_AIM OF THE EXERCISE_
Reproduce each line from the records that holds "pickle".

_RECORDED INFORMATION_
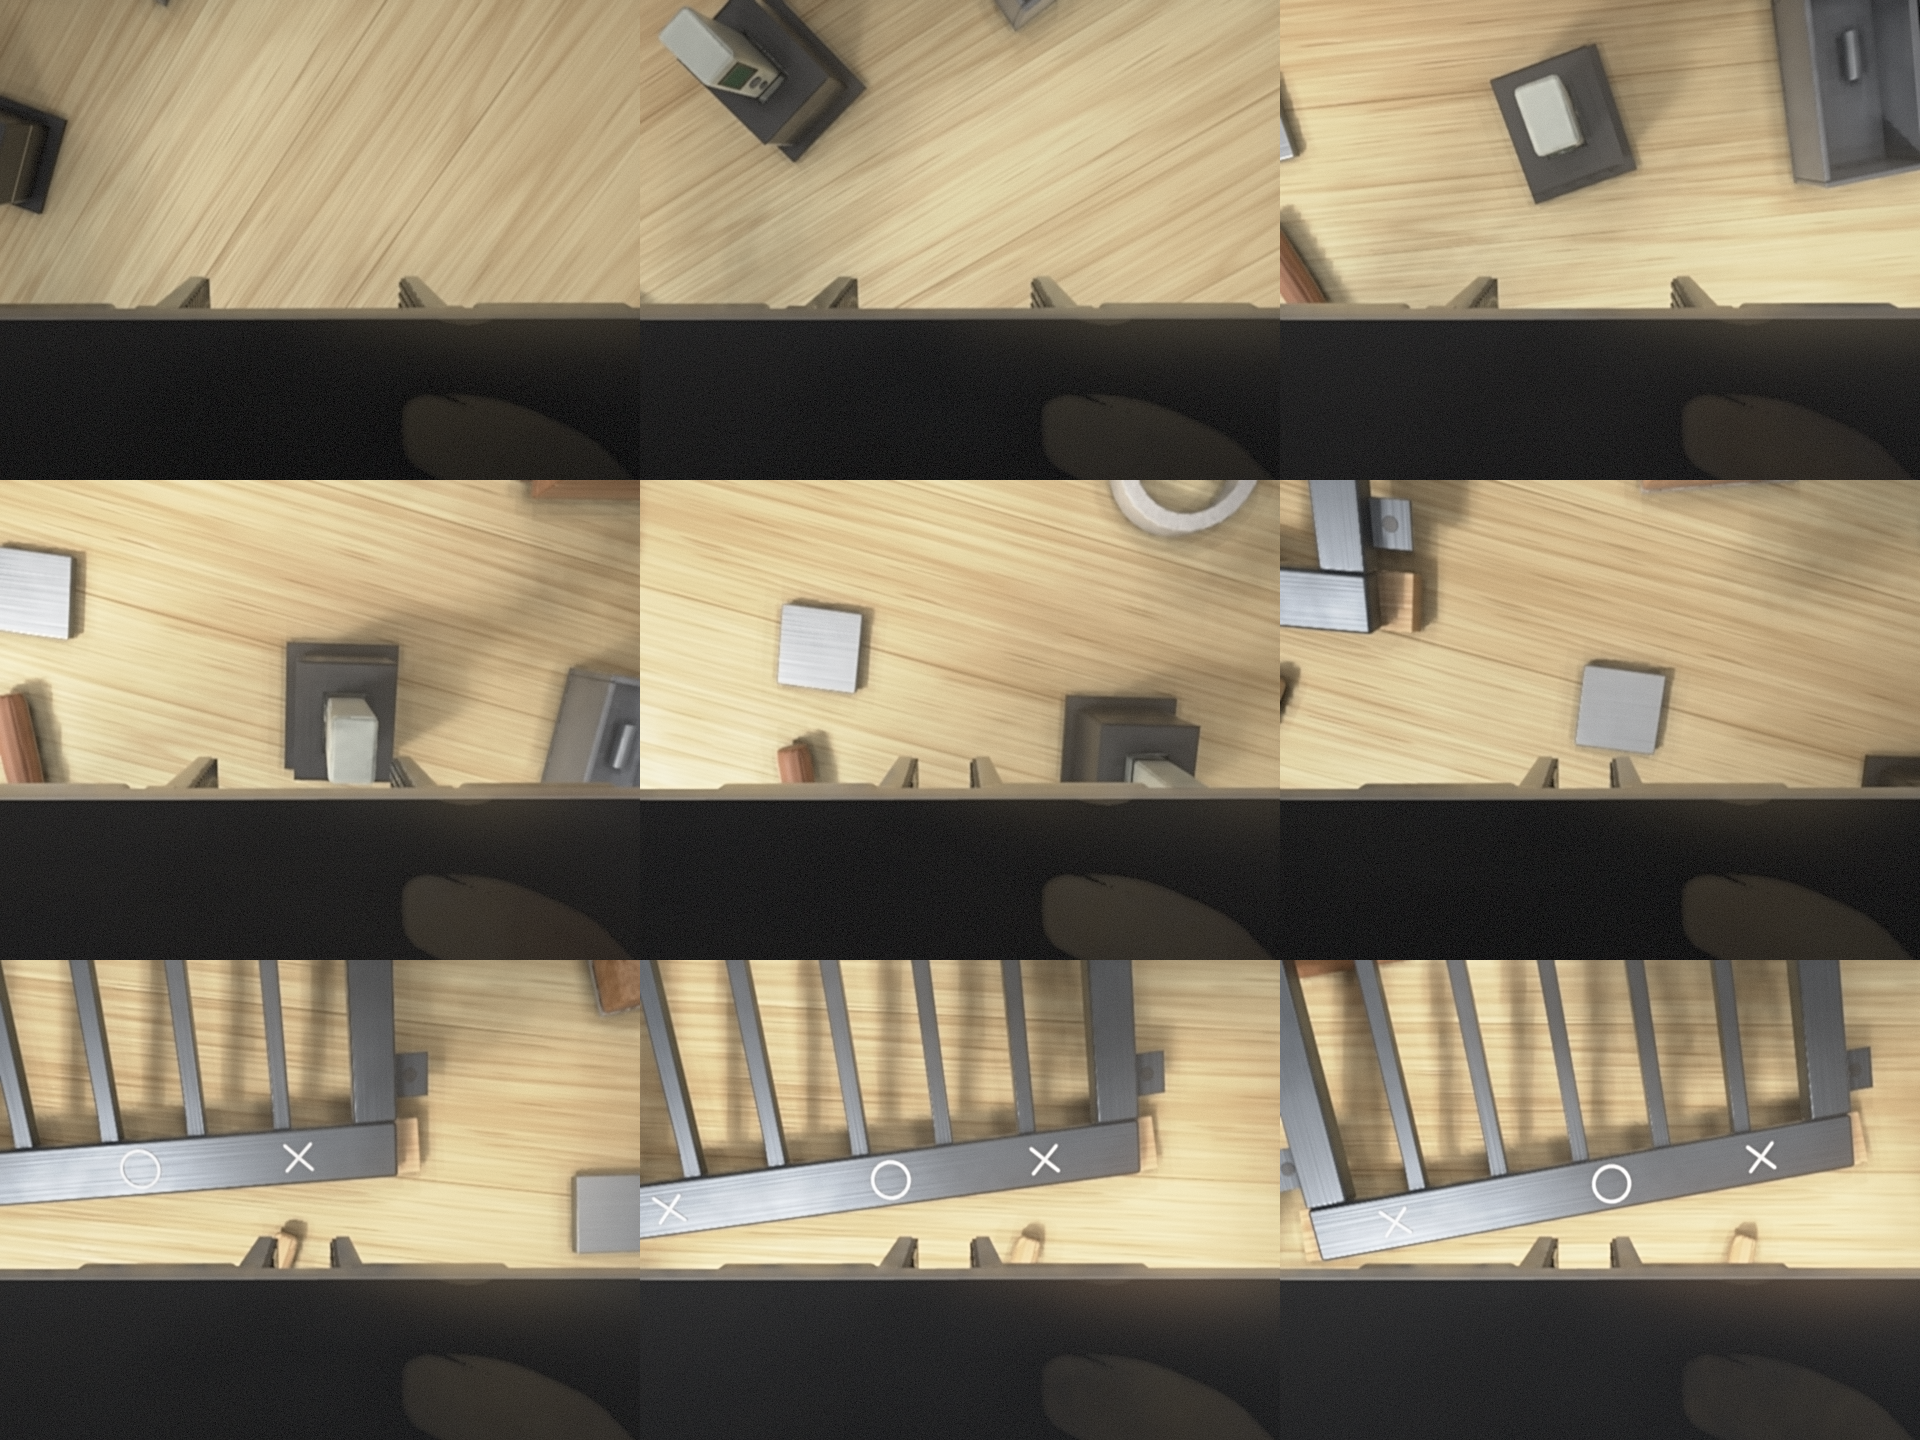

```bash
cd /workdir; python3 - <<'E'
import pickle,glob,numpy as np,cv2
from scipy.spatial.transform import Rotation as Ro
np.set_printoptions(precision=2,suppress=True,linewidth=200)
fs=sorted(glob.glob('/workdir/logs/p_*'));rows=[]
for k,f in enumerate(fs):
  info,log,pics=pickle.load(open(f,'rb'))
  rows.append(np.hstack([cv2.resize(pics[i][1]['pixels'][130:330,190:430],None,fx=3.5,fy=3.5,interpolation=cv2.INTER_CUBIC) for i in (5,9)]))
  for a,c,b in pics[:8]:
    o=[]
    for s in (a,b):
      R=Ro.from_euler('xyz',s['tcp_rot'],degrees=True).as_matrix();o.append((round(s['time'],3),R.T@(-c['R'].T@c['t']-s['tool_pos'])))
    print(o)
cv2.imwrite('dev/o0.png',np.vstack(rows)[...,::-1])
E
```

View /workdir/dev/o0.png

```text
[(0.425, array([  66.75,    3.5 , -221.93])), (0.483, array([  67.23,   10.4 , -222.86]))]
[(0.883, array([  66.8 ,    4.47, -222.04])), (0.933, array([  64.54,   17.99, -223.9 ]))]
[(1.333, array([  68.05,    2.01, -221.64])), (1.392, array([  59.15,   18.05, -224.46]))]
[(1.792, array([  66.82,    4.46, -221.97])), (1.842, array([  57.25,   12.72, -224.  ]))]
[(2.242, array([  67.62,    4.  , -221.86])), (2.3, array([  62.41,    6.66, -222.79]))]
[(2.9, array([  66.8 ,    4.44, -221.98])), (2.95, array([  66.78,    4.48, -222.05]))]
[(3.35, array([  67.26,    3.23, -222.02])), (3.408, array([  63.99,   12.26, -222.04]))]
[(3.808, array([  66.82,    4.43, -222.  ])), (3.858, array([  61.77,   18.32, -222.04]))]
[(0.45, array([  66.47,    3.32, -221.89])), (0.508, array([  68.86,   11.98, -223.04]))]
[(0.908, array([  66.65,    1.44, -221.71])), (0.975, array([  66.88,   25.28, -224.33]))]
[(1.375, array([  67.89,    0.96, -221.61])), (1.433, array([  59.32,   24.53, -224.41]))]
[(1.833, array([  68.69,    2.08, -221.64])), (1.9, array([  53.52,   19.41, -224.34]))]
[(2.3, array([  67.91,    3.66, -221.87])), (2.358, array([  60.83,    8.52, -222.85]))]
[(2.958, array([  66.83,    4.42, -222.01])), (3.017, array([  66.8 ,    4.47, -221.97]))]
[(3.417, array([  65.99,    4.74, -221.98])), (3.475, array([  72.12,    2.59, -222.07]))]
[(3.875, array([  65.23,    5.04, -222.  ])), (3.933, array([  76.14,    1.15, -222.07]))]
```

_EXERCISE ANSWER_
import pickle,glob,numpy as np,cv2
  info,log,pics=pickle.load(open(f,'rb'))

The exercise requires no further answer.